Em decorrência disso, não é possível pensar em um futuro para o processo
penal sem a presunção de inocência, garantia da sociedade, posta em patamar de
destaque, como apregoa a nossa Constituição. Para o alcance de tal intento, é
imprescindível falar para os leigos a respeito da presunção de inocência, para que não se
restem dúvidas acerca da grandeza desta garantia constitucional, que se faz mister não
só para quem ocupa um assento no banco dos réus, mas para a sociedade em geral.
É necessária também a elaboração de um novo regramento para a imprensa,
de acordo com o viés democrático instaurado com a atual ordem constitucional, a
exemplo do que ocorre em ordenamentos jurídicos internacionais, tal como foi
apresentado, no afã de proteger a imparcialidade dos julgamentos criminais, bem como
a lisura no exercício dos poderes republicanos.
Não bastam a veracidade e a neutralidade na veiculação da notícia, tratando
o noticiado como inocente, até que transite em julgado eventual sentença condenatória,
pois cada caso concreto ditará o ponto de equilíbrio. Deve o profissional da imprensa
não obscurecer diante da existência de direitos fundamentais, como os da presunção de
inocência e da dignidade da pessoa humana, apresentando-os como verdadeiros direitos
da sociedade, sob pena de ser punido nos termos do artigo 325 do CPB.
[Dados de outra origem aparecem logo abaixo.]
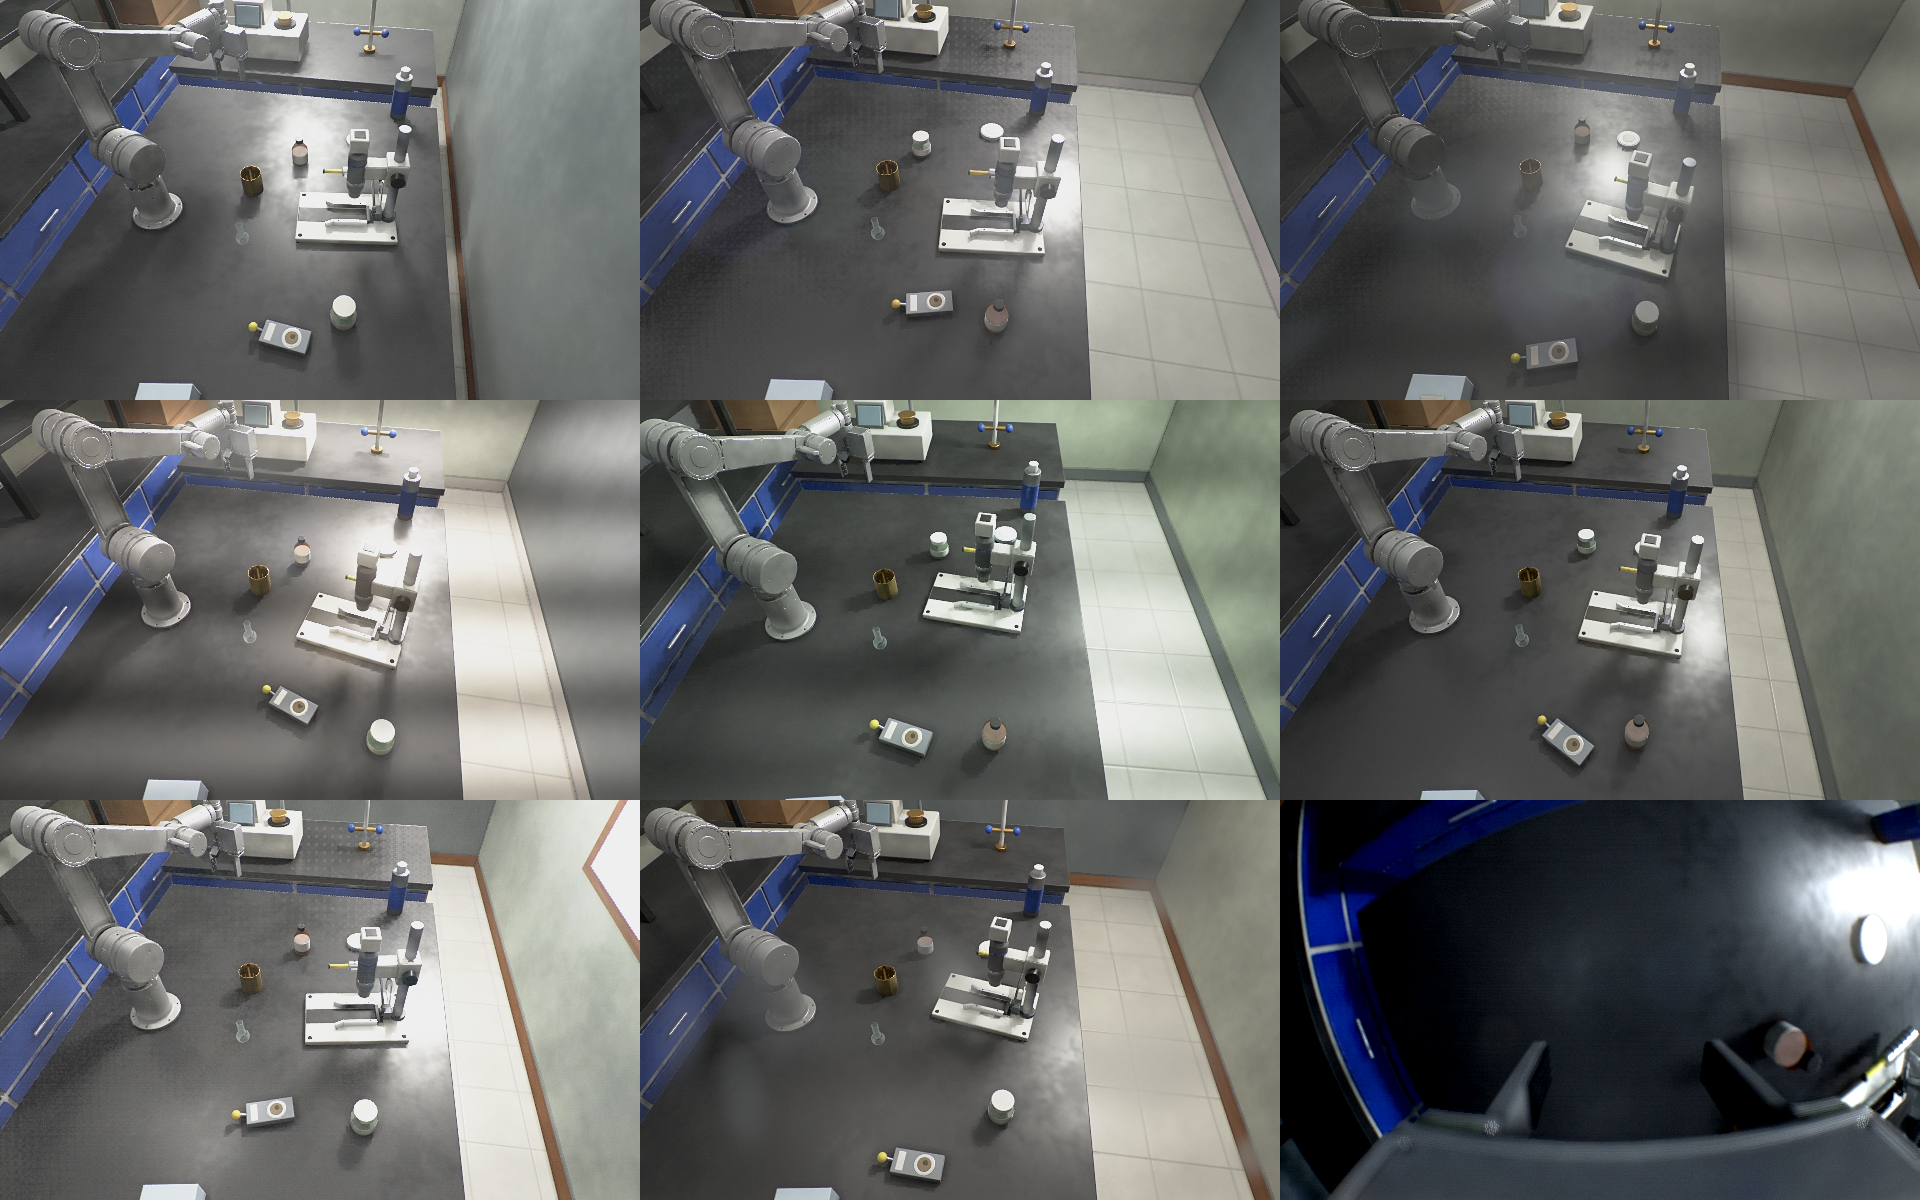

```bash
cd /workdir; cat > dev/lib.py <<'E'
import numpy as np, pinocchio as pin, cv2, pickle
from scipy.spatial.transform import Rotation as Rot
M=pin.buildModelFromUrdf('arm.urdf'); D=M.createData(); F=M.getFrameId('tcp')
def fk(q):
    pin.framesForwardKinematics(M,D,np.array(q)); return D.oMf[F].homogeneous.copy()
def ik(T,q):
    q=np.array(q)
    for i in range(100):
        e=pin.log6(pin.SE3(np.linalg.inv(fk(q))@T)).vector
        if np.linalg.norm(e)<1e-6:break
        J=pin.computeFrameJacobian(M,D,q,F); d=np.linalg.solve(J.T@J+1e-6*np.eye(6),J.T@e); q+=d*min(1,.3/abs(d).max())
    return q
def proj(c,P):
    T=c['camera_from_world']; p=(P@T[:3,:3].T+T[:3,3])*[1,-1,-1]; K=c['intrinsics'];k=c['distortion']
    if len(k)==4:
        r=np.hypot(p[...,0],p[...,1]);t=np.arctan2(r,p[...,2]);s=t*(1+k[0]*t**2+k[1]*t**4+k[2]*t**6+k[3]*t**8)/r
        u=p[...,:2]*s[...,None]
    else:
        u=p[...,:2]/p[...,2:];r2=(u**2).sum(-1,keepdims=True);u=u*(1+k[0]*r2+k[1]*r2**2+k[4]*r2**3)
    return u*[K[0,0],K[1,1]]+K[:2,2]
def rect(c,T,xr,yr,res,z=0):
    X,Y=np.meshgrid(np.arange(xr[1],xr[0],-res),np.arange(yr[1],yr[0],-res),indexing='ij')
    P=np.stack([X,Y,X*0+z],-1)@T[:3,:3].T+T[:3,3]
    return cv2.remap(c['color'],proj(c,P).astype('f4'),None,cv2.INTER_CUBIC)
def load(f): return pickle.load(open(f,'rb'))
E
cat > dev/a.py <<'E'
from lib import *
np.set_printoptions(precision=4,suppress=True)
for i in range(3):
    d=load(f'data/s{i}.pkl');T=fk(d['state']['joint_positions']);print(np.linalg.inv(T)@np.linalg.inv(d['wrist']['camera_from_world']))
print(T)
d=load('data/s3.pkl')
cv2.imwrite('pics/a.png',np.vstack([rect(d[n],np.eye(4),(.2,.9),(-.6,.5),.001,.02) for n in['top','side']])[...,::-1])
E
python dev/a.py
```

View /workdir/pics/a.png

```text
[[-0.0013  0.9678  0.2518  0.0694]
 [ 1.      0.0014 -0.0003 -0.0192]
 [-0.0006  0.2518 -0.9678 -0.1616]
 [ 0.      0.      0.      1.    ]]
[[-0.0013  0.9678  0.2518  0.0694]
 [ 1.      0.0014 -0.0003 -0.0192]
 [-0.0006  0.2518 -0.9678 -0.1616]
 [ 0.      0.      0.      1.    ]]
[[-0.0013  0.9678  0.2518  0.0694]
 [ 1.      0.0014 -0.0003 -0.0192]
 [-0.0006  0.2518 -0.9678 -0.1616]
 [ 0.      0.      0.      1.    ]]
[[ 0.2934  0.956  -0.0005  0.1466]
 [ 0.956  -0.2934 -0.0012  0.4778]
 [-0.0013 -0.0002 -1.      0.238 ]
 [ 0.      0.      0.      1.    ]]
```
É essencial que os inocentes sejam, sem exceção, protegidos, visto que a
presunção de inocência é fruto de uma opção garantista do constituinte de 1988 a favor
da tutela da sua imunidade, ainda que, para isso, tenha-se que pagar o preço da
impunidade de algum culpável. Ainda assim, os presos possuem direito à proteção
contra qualquer forma de sensacionalismo, nos termos do artigo 41, inciso VIII, da LEP,
pois os direitos fundamentais são, igualmente, concedidos a todos segundo a
Constituição Cidadã.
Por fim, o maniqueísmo ainda divide a população mundial, nacional,
regional e local entre pessoas decentes e criminosos na sociedade do século XXI,
realidade nefasta que atinge todas as esferas possuidoras do mínimo contato entre seres
humanos. Eleger um freio para a espetacularização do processo penal e,
concomitantemente, para a efetivação da presunção de inocência ao nível que merece é
uma missão que perpassa, essencialmente, o conhecimento dos fundamentos da nossa
Constituição e dos valores disseminados por ela em nosso ordenamento jurídico.